A middle-aged monk with a row of gold embroidery on his sleeve appeared on the steps of the assembly hall. He threw his arms out in a gesture of welcome and trotted down the steps. Shan watched as the other monks looked up at the newcomer. Some nodded deferentially, others quickly averted their eyes. The man was a senior lama, probably the abbot. But why, Shan wondered, didn't the man seemed surprised to see him? The lama interrupted a young student who was raking the gravel and dispatched him into the hall, then pointed toward an herb garden in the shelter of the wall. Shan silently followed him into the garden. Wooden benches were arranged in rows between the plant beds, as though for students receiving instruction. At the end of the garden an old monk was on his knees, pulling weeds.

"We will have the plans finished soon," the lama announced as soon as Shan sat on the front bench.

"Plans?" The young monk appeared with a tray of tea, poured it for them, and retreated with a hurried bow of his head.

"For the first restoration of the college buildings. Tell Wen Li that the plans are almost finished." There was something odd about the lama's demeanor. Shan searched for a way to describe it. Social, he decided. Almost urbane.

"No. We are here about Dilgo Gongsha."

The lama did not relent. "Yes, the plans are nearly complete," he said, as though the topics were connected. "The Bei Da Union is helping, you know. We are helping each other with our reconstructions."

"The Bei Da Union?"

The lama paused and looked at Shan as though for the first time. "Who are you, then?"

"An investigation team. From Colonel Tan's office. I am reviewing the facts of the Dilgo Gongsha matter. He was a resident here, was he not?"

The lama's eyes slowly surveyed Shan, then shifted to Feng and Yeshe, who were inching along the shadows of the walls. As the two passed a small gathering of monks, someone called out in surprise, as if in greeting. Someone else called, in a tone Shan didn't recognize at first. Anger. Yeshe moved behind Feng.

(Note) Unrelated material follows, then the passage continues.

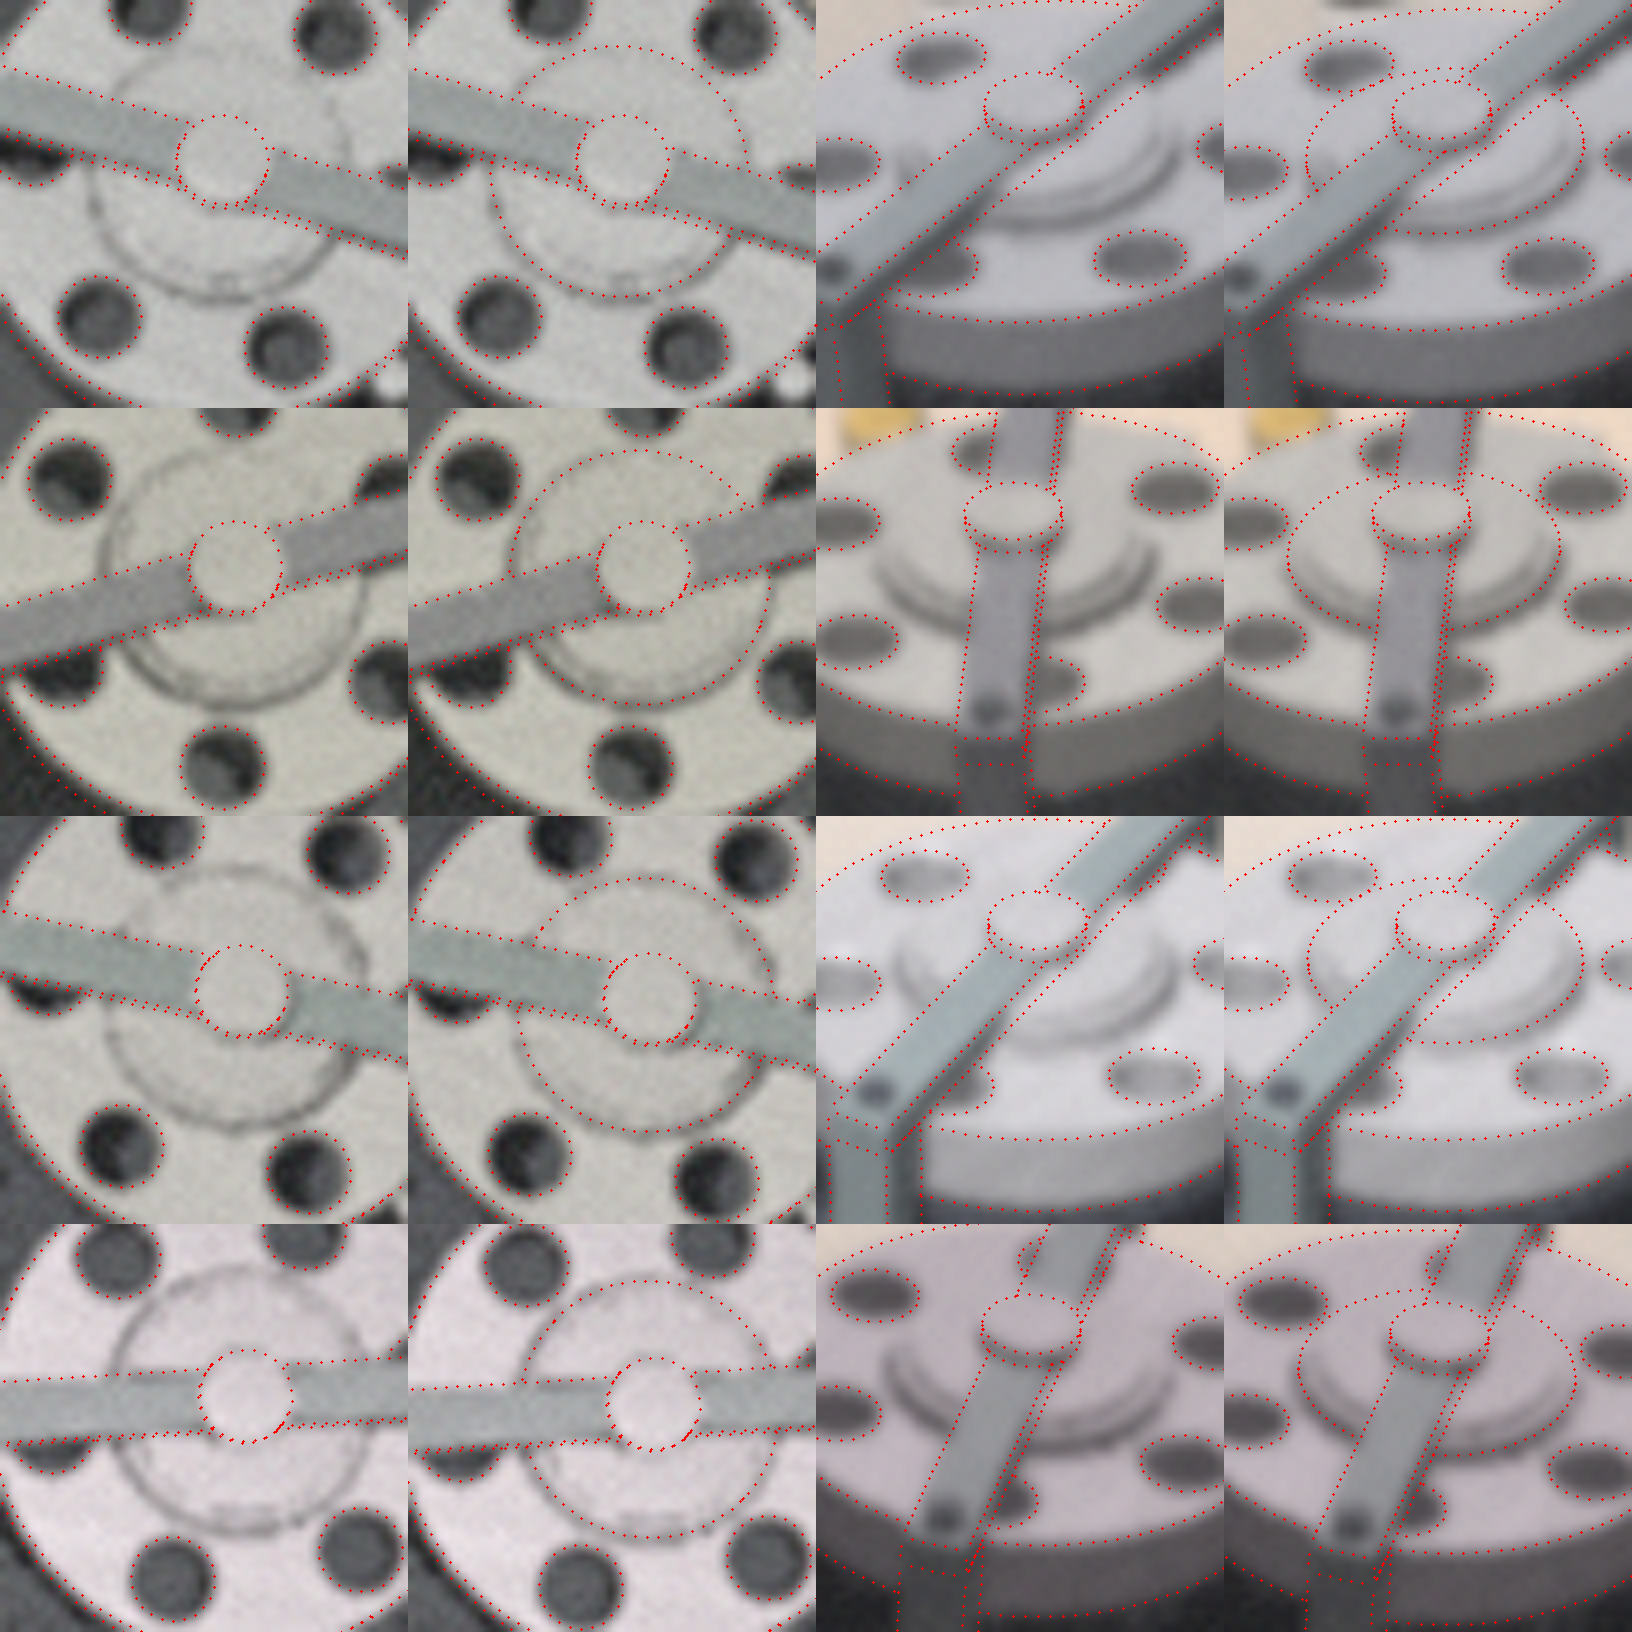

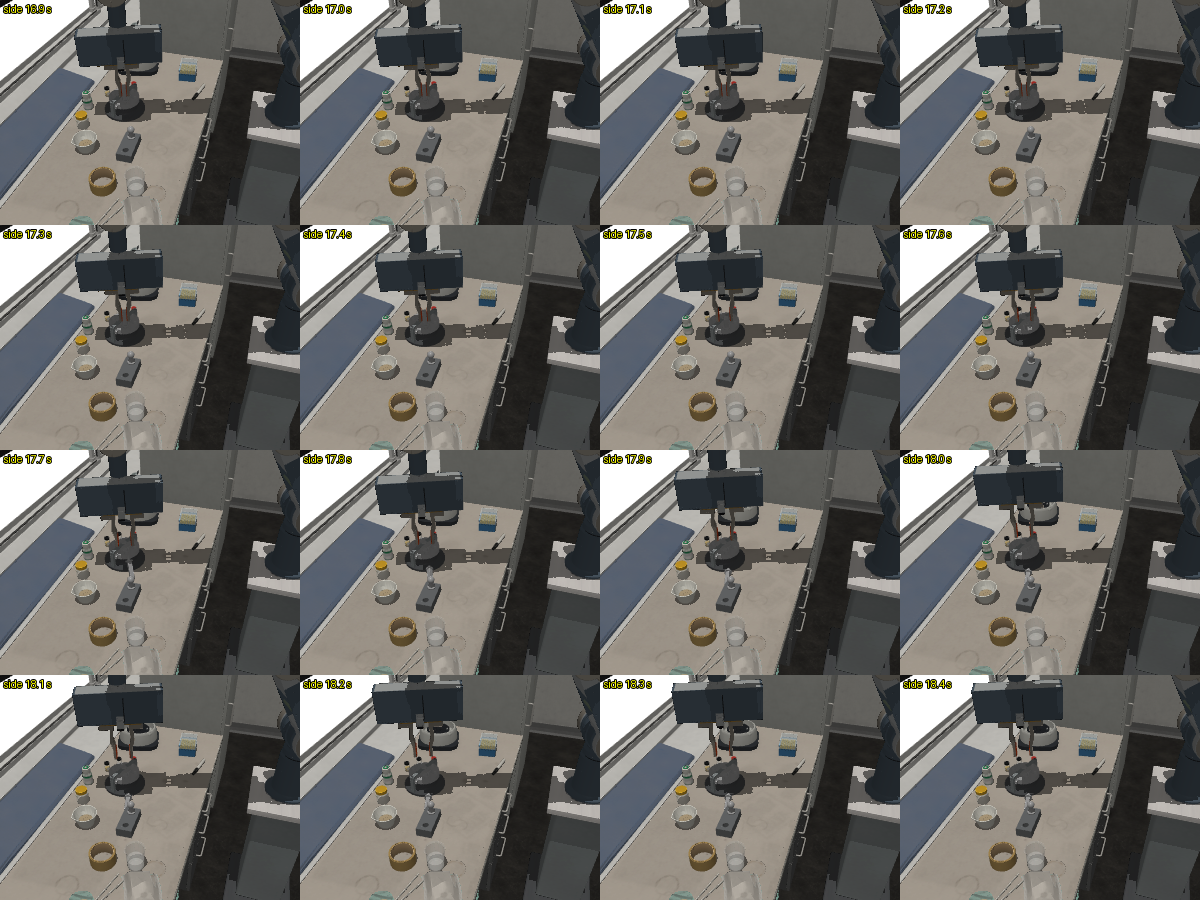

"The last time we saw Dilgo," a gentle voice announced from behind Shan, "he was passing into that peculiar hell for souls taken by violence." Shan's host stood and put his palms together in greeting. It was the old monk who had been tending weeds. His robe was stained from garden work, his fingernails filled with dirt. "We performed the rights of Bardo. By now he is an infant. He will grow to bless those around him once again." He had a twinkle in his eyes, as though the memory of Dilgo caused him joy.

"Abbot," the lama said with a bow of his head. "Forgive me. I thought you were in your meditation cell."

Abbot? Shan looked in confusion at the first lama.

"You have met our chandzoe," the abbot offered, noticing Shan's glance. "Welcome to Khartok."

"Chandzoe?" It was not a term Shan had heard in any of the winter tales.

"The manager of our secular affairs," the abbot explained.